For the most part, I don't think people even realize there are risks to not breastfeeding.
"Perhaps IRL, but in a forum like this, there is no way to "hear" a person's tone. I've been posting here long enough to have a "feel" for cybersteph's posts and I didn't take what she said to be any kind of slams against FFers in general. What I assumed she meant (and please correct me if I'm wrong Steph) was that when this topic is debated here, many FFers (not all) will get really upset when confronted with the facts about formula and many many many of them leave. Sometimes it's because they don't like the way other posters come across. Sometimes it's because they "can't handle the truth!""
I guess I'm assuming that the attitude isn't in a vaccum. That (maybe not cybersteph personally) some people have that perception/feeling towards ffers and it is not limited to a debate board. I also said *if* that is indicative of her attitude, she would have a hard time hiding it here, on other boards, or IRL. Sorry for the mix up.

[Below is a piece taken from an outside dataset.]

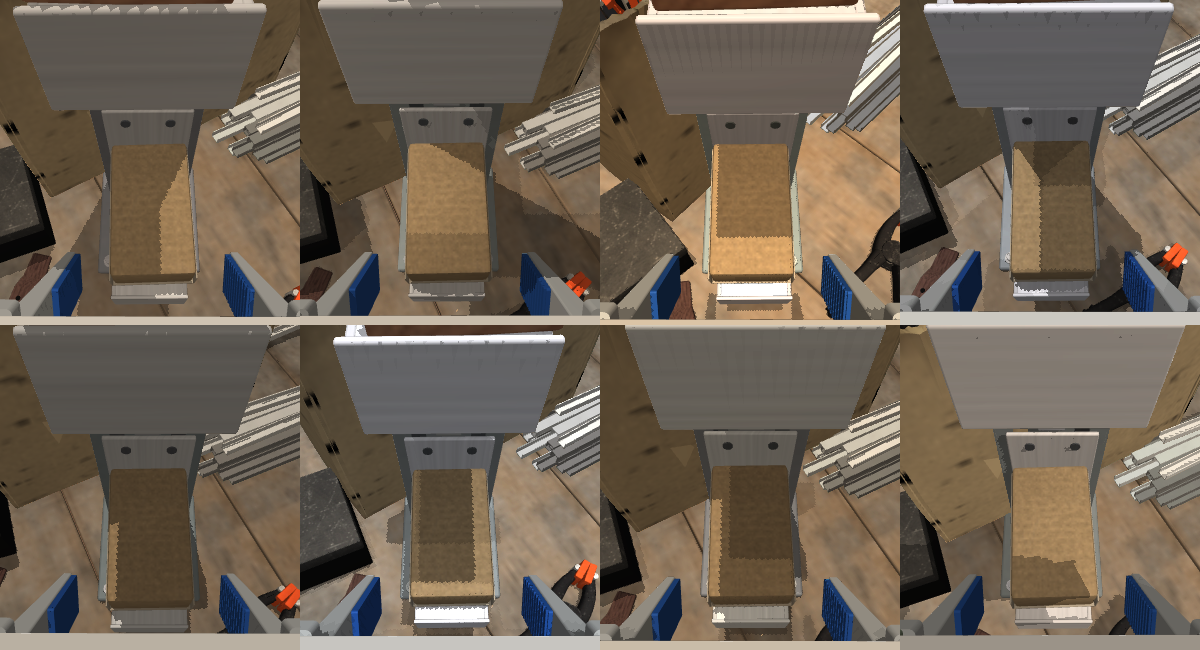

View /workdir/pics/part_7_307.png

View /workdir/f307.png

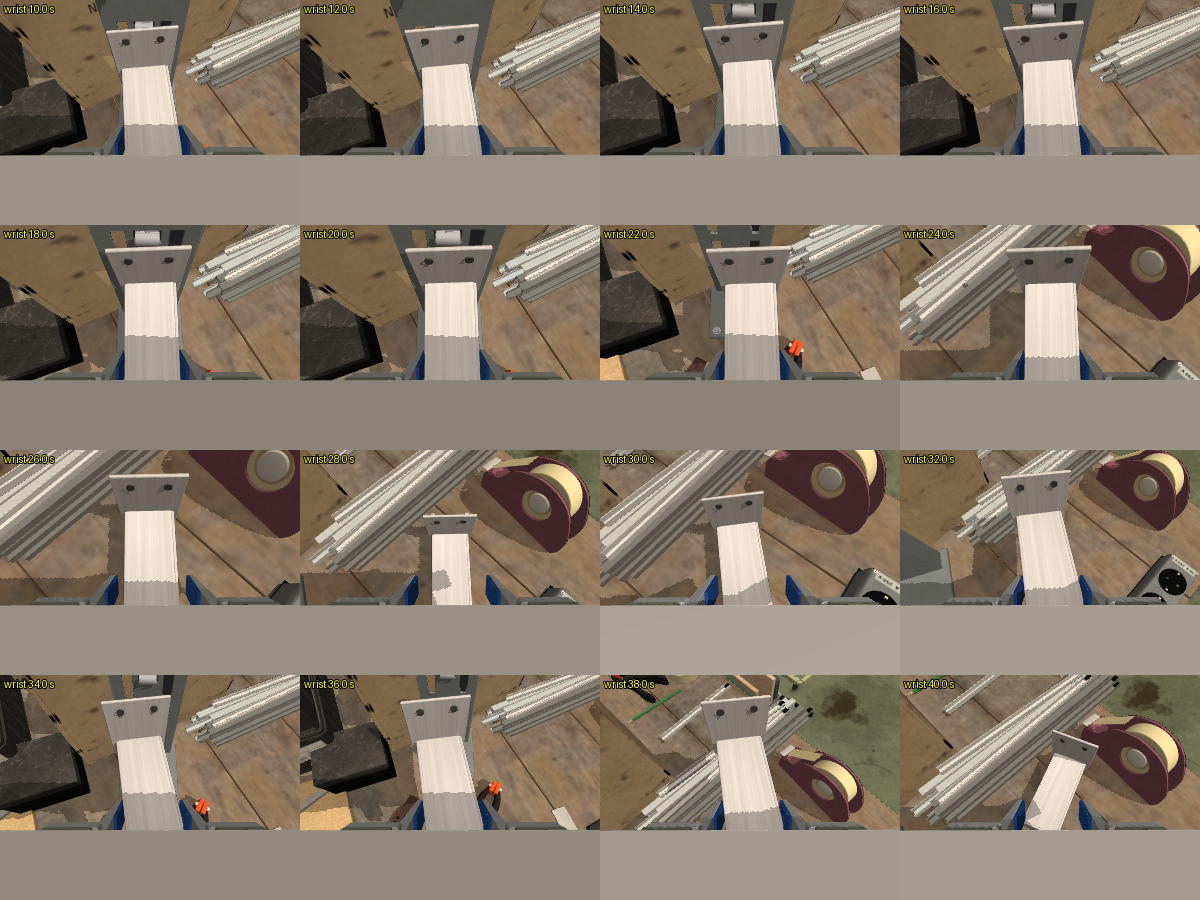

I guess I was just trying to point out that sometimes we don't have to come right out and say something for the message to come shining through anyway.

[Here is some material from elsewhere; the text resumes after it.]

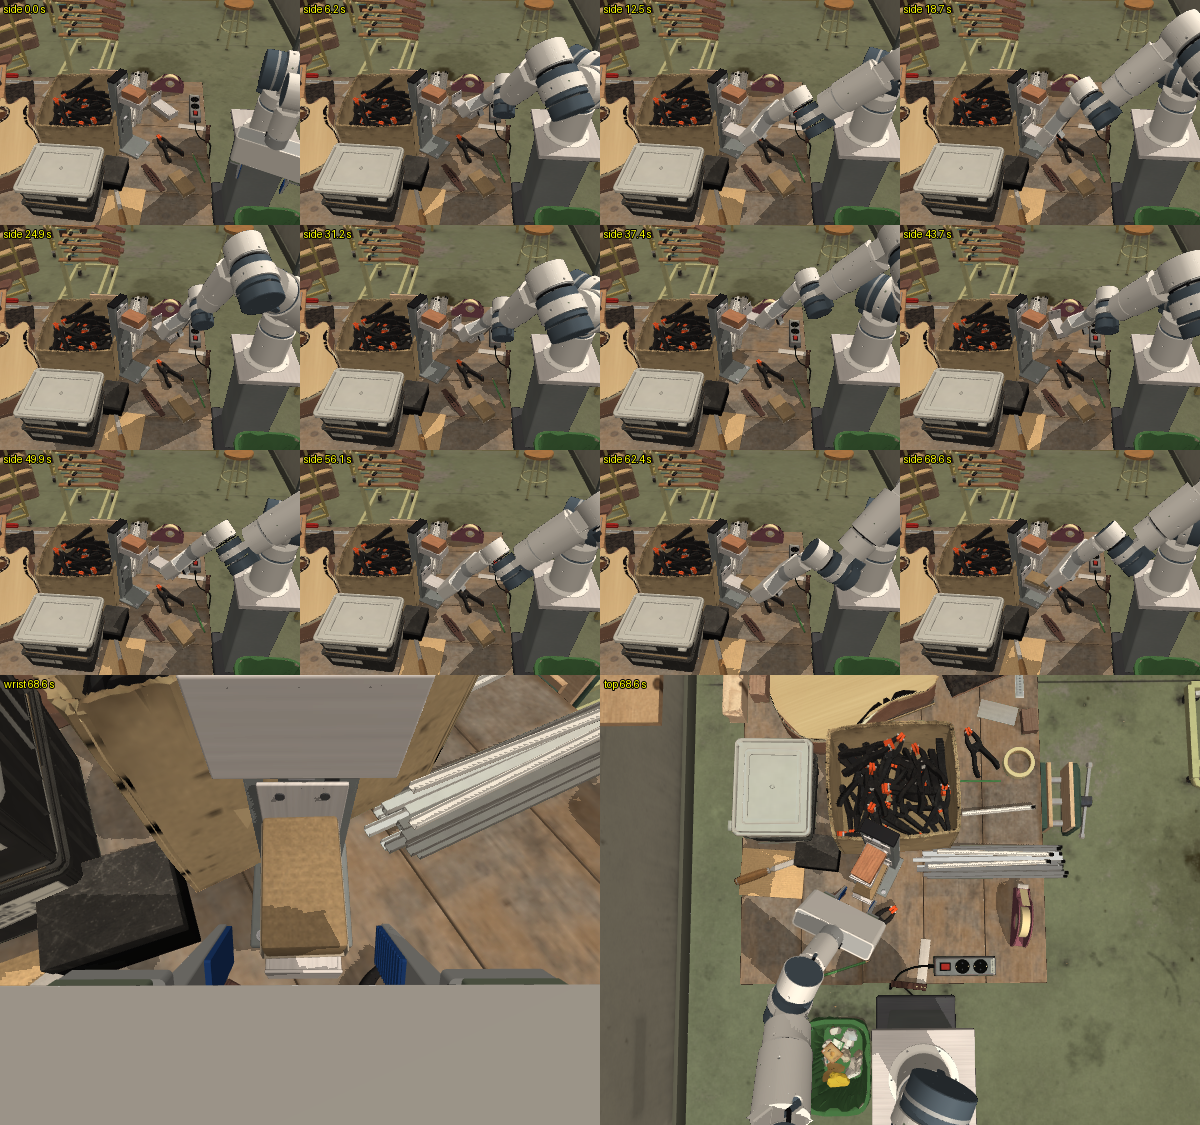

"IRL, I would agree. However, THIS is a debate board where you are addressing people who often have the opposite POV and quite often, you have to use extreme examples to (hopefully) have the other party even consider your POV."
True enough, but remember the topic of this thread? I know we've gone off on many different tangents but the question was why might someone feel it necessary to claim to be "proud" of ffing. I think part of why that is, is the overuse of these kinds of extreme examples, they certainly aren't limited debate boards. They exist on other boards, other websites, and IRL. Sure sometimes extreme examples are necessary, but it would be nice if they were saved for the extreme cases. They aren't.
The breastfeeding + medication point is another good example. Several times moms have said they don't feel comfortable exposing their infant to medications so they FFeed. They don't consider formula "risks" into the equation. I actually wonder how many moms would switch if their Dr gave them that concerned look and started rambling off potential side effects and then started saying that there are still long term studies that need to be done and asked the mom how long she planned to feed this "yet-to-be proven" product to her child. (My dr did this when I went on a medication that is approved by Hale's while nursing my toddler)
Any way, just a thought.
Melissa
>>Well, I'm just gonna join the Judgemental Breastfeeder's Club along with Steph b/c I get this image in my brain, too, when ff'ers start sticking their fingers in their ears and yelling LA LA LA LA LA in response to facts about formula.<<
And I'll say the same thing to you that I said to her. You would have to be a pretty good actress to mask that kind of contemptuous attitude IRL, or anywhere else for that matter. This is a lot of why ffers feel so alienated by bfers.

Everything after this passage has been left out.